If the favorites go through, which seems more than likely from where I’m sitting, then India, will take on reigning tournament favorites Australia, who even without the tainted Warne have looked unstoppable to this point. But India has played the spoiler before, toppling England on its way to beating the West Indies in World Cup 1983, some 20 years ago. Given the span of the sport, it’s also worth pointing out that Australia was no mere colony but actually a penal colony, which adds to the already kaleidoscopic historical ramifications of the coming championship. There’s the smallest possible window through which either upstart Kenya or over-the-hill Sri Lanka might squeeze through to the championship match, but having watched India clobber New Zealand just last night – and with all do respect for the old “on-any-given-day” adage (“on any given day any given team can beat any other given team”) – I can’t see how there’s any other option than an India-Australia final, which should be a high-scoring, electricity-charged affair. (NOTE: This predicted match-up is the real deal.)

Of course, there will always be those whose eyes glaze over at the specter of bats, balls and base runners. But if you can pipe in even just an “over” or two – an “over” being cricket’s answer to an inning – of the Sony Max broadcasts, there will be some elements of the telecast worth checking out.

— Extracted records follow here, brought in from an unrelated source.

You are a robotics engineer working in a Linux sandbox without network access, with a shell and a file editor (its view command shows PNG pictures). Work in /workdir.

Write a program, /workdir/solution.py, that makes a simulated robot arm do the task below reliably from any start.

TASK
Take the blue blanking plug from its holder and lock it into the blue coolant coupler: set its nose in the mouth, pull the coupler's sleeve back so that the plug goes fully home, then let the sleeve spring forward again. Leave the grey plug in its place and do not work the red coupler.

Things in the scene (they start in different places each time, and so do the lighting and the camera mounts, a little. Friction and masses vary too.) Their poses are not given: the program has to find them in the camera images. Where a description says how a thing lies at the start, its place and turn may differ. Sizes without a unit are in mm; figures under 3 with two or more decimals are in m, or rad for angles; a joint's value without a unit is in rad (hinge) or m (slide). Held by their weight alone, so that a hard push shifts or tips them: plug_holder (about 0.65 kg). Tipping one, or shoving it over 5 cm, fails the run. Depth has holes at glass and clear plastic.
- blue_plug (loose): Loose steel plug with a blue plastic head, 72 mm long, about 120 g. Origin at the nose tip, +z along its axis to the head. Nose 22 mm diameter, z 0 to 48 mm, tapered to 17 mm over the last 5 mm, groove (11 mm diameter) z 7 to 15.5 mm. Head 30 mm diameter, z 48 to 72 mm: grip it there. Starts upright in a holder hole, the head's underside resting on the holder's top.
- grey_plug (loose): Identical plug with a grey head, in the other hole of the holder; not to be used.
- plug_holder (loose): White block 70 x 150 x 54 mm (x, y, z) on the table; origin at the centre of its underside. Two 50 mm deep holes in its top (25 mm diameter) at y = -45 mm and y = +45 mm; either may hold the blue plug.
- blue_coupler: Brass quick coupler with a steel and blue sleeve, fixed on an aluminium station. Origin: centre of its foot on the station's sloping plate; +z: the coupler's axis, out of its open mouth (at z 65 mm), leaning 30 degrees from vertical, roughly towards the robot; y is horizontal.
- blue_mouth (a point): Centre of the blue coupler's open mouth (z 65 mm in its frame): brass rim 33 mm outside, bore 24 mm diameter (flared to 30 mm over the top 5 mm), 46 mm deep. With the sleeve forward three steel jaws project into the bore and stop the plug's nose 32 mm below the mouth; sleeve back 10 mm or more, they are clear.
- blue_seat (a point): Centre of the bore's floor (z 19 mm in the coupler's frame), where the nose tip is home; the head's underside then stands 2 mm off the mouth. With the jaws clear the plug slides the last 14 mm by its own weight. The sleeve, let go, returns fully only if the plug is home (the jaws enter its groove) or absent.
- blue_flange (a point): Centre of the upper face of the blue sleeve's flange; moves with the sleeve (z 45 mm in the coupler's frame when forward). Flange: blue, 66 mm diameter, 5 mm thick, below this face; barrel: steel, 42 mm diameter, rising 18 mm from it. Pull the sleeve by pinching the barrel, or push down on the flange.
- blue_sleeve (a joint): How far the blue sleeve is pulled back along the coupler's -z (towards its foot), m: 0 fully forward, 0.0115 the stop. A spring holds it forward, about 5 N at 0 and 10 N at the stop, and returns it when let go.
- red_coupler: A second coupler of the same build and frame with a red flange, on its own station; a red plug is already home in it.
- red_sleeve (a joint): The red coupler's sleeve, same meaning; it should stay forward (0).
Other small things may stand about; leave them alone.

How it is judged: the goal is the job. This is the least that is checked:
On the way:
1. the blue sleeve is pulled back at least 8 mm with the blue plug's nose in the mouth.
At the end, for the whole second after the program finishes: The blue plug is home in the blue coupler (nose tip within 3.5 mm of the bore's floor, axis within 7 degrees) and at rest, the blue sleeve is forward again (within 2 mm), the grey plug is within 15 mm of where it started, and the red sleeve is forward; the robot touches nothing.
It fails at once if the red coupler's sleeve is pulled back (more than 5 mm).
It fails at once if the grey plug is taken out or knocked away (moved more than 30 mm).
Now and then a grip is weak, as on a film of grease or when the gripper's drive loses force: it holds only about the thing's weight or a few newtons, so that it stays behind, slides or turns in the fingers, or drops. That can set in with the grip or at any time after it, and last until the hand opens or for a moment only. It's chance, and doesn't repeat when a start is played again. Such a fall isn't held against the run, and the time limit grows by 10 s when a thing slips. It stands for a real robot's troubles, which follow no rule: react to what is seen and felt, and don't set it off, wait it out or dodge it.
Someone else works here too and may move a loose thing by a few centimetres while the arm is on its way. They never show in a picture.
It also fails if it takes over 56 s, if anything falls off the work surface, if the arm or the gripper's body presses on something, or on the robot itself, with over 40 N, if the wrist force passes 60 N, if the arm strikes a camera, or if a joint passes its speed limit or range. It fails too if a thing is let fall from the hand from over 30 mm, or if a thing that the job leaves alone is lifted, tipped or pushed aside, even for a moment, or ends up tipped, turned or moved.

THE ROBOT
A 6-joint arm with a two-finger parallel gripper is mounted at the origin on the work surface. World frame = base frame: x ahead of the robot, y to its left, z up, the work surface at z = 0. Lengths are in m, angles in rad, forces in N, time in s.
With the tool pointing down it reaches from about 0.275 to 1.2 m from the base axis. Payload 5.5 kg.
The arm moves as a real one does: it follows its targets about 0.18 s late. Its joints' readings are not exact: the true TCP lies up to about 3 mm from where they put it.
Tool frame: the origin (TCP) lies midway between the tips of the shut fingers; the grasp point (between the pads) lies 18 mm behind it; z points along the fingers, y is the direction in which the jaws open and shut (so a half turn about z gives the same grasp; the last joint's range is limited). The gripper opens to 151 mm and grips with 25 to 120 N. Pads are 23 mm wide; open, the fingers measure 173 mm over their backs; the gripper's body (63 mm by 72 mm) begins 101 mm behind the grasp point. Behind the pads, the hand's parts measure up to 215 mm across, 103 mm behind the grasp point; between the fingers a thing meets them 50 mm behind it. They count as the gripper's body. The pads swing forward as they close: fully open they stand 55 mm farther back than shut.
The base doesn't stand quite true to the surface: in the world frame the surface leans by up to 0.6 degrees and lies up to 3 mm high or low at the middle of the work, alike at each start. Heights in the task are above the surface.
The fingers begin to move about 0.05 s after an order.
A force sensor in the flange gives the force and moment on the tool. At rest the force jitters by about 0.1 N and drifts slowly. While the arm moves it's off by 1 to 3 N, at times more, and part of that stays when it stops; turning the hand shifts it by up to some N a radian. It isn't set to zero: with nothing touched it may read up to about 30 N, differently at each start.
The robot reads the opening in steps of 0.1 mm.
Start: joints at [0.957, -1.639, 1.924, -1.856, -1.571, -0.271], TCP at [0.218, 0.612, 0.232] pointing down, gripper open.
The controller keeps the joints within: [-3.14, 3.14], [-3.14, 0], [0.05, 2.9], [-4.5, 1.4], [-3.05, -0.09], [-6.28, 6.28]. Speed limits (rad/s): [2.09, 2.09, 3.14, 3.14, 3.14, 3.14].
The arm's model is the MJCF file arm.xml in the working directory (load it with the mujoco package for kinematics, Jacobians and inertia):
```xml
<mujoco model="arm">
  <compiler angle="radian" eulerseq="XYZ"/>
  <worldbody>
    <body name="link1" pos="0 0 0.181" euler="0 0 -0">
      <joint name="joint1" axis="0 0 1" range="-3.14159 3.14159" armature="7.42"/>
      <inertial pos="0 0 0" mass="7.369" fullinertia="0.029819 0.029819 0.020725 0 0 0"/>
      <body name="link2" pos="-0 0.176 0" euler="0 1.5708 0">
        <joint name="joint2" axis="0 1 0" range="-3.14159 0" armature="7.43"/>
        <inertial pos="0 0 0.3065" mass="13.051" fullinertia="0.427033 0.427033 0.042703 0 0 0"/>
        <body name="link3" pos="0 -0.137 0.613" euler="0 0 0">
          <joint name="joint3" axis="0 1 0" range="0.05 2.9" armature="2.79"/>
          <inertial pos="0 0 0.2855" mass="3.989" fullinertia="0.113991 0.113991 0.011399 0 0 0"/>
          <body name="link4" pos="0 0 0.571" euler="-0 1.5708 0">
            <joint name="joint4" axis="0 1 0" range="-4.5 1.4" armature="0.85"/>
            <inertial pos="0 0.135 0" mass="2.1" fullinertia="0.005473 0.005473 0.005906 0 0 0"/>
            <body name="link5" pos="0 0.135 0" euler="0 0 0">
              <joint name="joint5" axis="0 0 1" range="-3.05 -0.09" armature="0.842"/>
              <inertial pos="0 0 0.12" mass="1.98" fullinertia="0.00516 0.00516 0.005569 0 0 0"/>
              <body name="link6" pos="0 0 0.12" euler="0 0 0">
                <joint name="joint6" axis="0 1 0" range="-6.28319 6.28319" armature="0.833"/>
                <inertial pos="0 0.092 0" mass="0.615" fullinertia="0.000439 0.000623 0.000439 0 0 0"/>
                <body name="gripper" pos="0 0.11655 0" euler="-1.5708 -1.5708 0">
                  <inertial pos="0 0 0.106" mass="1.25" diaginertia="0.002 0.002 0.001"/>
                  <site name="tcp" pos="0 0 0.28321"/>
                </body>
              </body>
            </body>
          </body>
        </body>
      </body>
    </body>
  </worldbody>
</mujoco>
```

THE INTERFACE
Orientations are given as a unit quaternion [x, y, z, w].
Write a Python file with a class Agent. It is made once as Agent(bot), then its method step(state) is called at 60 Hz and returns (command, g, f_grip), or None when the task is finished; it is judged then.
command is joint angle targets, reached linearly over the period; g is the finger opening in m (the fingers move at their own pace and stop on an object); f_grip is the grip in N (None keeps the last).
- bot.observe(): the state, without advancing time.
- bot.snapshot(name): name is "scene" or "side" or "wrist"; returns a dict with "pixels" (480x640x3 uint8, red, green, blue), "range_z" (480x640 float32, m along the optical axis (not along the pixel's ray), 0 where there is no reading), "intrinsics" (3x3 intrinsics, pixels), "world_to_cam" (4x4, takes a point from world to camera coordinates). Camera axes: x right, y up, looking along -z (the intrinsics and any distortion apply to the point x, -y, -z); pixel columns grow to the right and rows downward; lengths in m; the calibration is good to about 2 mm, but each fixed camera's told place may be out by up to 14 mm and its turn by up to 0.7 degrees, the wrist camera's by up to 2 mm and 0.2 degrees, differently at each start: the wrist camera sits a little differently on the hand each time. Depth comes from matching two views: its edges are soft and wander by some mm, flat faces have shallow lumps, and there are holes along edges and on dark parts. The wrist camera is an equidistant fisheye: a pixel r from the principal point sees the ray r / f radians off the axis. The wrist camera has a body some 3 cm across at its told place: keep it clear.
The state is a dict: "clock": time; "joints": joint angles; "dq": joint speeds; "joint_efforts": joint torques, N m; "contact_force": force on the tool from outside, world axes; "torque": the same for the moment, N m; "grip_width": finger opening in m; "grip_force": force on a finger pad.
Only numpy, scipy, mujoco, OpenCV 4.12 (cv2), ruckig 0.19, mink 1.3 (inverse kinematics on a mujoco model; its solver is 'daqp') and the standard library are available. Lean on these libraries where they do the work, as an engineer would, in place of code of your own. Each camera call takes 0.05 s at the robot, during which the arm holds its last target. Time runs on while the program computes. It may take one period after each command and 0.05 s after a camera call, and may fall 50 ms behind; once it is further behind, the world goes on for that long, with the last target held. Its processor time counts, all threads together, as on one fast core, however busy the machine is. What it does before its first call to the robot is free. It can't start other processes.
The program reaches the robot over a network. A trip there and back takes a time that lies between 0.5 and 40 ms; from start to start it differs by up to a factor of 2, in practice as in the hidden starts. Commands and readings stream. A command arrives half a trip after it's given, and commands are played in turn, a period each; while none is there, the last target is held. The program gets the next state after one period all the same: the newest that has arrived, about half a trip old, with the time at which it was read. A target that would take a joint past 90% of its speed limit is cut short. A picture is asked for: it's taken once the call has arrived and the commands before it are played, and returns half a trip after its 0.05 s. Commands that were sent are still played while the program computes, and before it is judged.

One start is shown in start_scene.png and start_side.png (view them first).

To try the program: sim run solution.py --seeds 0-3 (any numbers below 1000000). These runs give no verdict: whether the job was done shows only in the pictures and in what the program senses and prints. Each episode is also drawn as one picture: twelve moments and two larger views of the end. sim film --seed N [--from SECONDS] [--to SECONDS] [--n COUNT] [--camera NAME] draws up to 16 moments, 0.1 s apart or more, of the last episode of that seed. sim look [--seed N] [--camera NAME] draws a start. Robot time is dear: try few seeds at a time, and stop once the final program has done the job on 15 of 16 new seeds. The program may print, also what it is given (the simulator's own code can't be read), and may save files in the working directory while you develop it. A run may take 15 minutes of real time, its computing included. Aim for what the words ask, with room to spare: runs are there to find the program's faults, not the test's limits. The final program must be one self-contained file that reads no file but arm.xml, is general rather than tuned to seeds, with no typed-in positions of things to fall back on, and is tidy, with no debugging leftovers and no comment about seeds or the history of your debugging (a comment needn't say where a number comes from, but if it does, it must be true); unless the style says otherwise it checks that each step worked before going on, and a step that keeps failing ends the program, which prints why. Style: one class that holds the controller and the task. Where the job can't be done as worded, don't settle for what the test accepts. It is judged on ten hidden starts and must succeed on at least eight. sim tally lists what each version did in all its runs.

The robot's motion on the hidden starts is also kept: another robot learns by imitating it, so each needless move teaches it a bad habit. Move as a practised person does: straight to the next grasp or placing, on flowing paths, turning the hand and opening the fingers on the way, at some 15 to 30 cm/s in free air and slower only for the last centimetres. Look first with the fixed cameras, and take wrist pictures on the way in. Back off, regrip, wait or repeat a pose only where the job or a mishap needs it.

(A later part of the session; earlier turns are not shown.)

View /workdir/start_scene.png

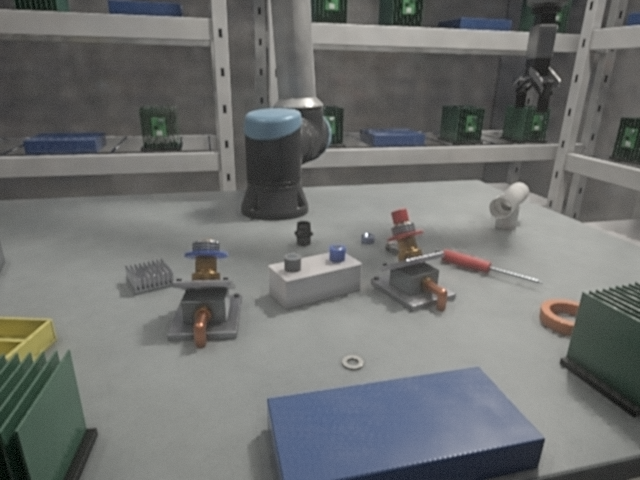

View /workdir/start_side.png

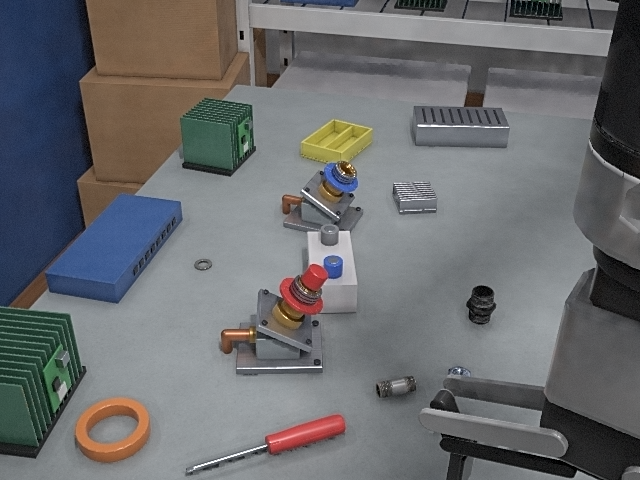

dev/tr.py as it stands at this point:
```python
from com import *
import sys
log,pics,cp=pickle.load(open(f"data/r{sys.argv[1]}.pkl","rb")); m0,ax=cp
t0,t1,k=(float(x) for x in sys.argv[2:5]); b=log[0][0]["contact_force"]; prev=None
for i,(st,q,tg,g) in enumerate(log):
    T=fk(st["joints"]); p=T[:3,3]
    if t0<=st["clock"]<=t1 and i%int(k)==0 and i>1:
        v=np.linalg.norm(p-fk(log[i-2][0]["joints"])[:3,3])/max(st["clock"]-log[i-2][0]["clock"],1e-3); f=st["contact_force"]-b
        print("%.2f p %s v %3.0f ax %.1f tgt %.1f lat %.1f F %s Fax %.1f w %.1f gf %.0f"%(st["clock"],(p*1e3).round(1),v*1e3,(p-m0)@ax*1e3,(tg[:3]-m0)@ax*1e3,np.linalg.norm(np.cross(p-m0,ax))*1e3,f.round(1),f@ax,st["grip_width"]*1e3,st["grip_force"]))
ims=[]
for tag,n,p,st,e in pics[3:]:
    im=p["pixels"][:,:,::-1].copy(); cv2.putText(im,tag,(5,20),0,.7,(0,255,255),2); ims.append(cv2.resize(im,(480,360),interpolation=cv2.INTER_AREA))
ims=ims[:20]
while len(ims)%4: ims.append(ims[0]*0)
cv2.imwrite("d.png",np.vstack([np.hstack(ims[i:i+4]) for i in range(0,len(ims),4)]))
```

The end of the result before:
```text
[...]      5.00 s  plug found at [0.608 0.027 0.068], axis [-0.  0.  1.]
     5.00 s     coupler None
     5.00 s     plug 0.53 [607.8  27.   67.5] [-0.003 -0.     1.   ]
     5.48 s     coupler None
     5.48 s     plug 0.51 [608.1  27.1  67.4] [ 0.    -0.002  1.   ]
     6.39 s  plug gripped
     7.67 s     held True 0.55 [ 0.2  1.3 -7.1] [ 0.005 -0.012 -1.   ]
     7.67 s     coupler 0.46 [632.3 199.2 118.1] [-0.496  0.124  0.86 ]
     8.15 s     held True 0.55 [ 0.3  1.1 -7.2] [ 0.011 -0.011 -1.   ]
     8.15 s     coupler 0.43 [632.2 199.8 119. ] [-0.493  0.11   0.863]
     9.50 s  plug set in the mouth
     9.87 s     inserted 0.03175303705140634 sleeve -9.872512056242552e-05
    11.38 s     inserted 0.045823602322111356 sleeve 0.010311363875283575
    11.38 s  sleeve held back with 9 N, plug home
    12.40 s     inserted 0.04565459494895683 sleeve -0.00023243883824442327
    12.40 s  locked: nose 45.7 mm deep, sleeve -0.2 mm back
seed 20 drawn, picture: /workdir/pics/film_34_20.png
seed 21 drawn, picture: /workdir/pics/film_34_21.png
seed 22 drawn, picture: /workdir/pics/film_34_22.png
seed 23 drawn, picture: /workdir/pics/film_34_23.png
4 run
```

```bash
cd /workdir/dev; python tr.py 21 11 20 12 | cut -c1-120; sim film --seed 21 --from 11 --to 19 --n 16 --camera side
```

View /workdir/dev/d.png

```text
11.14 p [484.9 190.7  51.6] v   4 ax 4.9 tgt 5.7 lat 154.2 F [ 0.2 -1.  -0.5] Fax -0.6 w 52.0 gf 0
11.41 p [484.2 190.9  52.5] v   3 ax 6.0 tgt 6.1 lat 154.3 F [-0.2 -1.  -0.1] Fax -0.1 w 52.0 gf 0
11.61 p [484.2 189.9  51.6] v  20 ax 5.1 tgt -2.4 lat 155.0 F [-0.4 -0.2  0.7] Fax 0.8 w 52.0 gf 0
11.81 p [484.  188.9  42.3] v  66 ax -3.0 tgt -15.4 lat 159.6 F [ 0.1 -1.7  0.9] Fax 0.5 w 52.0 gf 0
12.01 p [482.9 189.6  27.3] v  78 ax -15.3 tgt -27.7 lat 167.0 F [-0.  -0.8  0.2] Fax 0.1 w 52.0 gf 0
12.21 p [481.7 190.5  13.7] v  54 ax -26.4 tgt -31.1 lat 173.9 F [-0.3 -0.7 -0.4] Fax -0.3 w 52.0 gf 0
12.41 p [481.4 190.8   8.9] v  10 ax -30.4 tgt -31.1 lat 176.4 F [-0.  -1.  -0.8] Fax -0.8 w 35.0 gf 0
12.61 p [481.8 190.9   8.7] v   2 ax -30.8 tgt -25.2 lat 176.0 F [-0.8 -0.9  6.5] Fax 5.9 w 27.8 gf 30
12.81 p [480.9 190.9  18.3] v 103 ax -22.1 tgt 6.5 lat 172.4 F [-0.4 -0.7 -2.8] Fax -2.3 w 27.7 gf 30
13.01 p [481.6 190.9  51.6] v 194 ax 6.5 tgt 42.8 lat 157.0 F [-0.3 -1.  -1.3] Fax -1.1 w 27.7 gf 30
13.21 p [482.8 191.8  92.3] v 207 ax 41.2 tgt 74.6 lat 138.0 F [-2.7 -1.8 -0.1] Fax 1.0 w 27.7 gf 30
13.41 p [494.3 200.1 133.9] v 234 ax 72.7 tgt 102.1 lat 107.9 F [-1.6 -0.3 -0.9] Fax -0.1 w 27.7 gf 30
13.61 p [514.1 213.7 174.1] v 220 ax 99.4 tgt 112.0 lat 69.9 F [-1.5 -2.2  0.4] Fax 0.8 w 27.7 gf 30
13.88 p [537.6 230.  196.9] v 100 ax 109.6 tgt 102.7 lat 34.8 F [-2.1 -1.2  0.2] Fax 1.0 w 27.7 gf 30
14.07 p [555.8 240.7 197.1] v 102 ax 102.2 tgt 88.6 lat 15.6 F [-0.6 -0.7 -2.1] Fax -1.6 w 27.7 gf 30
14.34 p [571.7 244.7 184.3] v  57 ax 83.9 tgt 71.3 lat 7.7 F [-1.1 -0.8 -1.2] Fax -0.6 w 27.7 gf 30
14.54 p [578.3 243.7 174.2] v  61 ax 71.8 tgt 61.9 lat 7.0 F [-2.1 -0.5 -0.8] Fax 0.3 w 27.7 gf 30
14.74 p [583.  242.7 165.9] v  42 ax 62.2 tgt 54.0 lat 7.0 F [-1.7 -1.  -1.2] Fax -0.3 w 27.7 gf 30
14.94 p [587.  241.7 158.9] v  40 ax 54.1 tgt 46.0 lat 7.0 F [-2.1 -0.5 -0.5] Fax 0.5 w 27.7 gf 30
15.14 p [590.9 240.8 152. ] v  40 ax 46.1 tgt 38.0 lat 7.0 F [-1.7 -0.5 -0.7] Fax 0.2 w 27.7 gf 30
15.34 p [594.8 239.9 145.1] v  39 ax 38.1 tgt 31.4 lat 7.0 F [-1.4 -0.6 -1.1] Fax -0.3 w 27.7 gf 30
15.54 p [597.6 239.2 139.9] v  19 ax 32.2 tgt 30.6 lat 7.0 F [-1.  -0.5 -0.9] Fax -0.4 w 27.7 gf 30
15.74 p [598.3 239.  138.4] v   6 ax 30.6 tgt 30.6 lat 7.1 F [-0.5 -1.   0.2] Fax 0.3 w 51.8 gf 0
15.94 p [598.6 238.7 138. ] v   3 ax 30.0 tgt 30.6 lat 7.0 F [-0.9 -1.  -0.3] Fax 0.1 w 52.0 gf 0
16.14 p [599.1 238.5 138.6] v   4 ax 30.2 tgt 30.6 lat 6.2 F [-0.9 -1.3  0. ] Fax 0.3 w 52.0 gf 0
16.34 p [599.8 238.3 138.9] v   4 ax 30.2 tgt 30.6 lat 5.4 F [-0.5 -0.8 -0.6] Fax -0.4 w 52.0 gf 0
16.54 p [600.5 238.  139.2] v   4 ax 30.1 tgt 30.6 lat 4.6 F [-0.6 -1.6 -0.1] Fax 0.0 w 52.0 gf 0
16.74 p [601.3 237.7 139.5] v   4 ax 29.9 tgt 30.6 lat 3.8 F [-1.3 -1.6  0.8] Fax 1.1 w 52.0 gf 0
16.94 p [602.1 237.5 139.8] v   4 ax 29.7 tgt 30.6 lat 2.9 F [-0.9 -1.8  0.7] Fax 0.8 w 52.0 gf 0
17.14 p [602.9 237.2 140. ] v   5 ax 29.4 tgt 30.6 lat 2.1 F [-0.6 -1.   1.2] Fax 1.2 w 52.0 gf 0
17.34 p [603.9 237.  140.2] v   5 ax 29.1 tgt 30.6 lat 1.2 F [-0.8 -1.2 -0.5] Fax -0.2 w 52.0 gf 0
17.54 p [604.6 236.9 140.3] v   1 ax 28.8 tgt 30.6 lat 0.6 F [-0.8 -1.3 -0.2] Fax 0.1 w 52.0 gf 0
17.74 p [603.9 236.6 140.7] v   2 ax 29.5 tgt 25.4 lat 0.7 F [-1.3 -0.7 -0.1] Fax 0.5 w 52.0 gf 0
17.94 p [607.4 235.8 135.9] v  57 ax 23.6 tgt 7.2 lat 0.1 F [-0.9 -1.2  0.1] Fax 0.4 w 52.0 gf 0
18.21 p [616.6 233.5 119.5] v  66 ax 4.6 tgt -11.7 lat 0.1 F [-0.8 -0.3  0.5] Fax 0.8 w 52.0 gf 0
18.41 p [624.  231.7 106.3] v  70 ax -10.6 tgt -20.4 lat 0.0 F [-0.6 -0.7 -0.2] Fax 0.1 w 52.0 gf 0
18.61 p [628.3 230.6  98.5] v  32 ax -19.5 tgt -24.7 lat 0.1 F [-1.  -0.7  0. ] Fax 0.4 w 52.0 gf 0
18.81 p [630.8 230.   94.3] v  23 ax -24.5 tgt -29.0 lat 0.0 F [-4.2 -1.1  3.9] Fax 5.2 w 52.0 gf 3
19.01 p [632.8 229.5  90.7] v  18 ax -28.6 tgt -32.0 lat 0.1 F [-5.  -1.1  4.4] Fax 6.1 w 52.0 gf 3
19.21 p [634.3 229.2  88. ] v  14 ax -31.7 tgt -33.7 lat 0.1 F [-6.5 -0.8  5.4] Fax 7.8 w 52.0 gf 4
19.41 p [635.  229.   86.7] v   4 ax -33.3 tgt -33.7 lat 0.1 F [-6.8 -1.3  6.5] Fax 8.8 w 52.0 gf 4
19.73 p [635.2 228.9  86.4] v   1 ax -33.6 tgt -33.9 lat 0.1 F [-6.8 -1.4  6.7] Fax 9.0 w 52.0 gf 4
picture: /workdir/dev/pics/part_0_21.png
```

Wisely the International Cricket Council has not allowed team sponsors to promote their products inside the various venues in Zimbabwe and South Africa, so you won’t spot Pepsi insignias on any uniforms or corporate banners dangling from the bleachers. But a few of the advertising campaigns, including Pepsi’s near saturation of the airwaves, provide some insight to the outrage of those wacky WTO-protestors who crop up every so often. Then there’s that snazzy little animated cheetah that appears in the lower left-hand corner of the screen anytime something crucial happens in the game – a score or out, generally speaking. In a bit of inspired silliness, this mascot does a Kung Fu dance for the masses, which is a great alternative to the exploding helmets and muscular robotic animation witnessed during so many American sports broadcasts.

The Times of India and Hindustan Times websites, as well as those papers from Australia, South Africa and elsewhere doubtless can help you get up to speed much faster than I can here. But the best thing to do is find a cricket fan in the city you are in, locate a likely place to watch the game, settle down with an ample supply of Kingfisher, Fosters or the brew of your choice, and get ready to waste the day away. Beyond being a sport that matches baseball for pastoral finesse, tops basketball in terms of high scores, and carries
the weight of 500 years of colonial history, like any fat novel, cricket can also be an excellent cure for insomnia.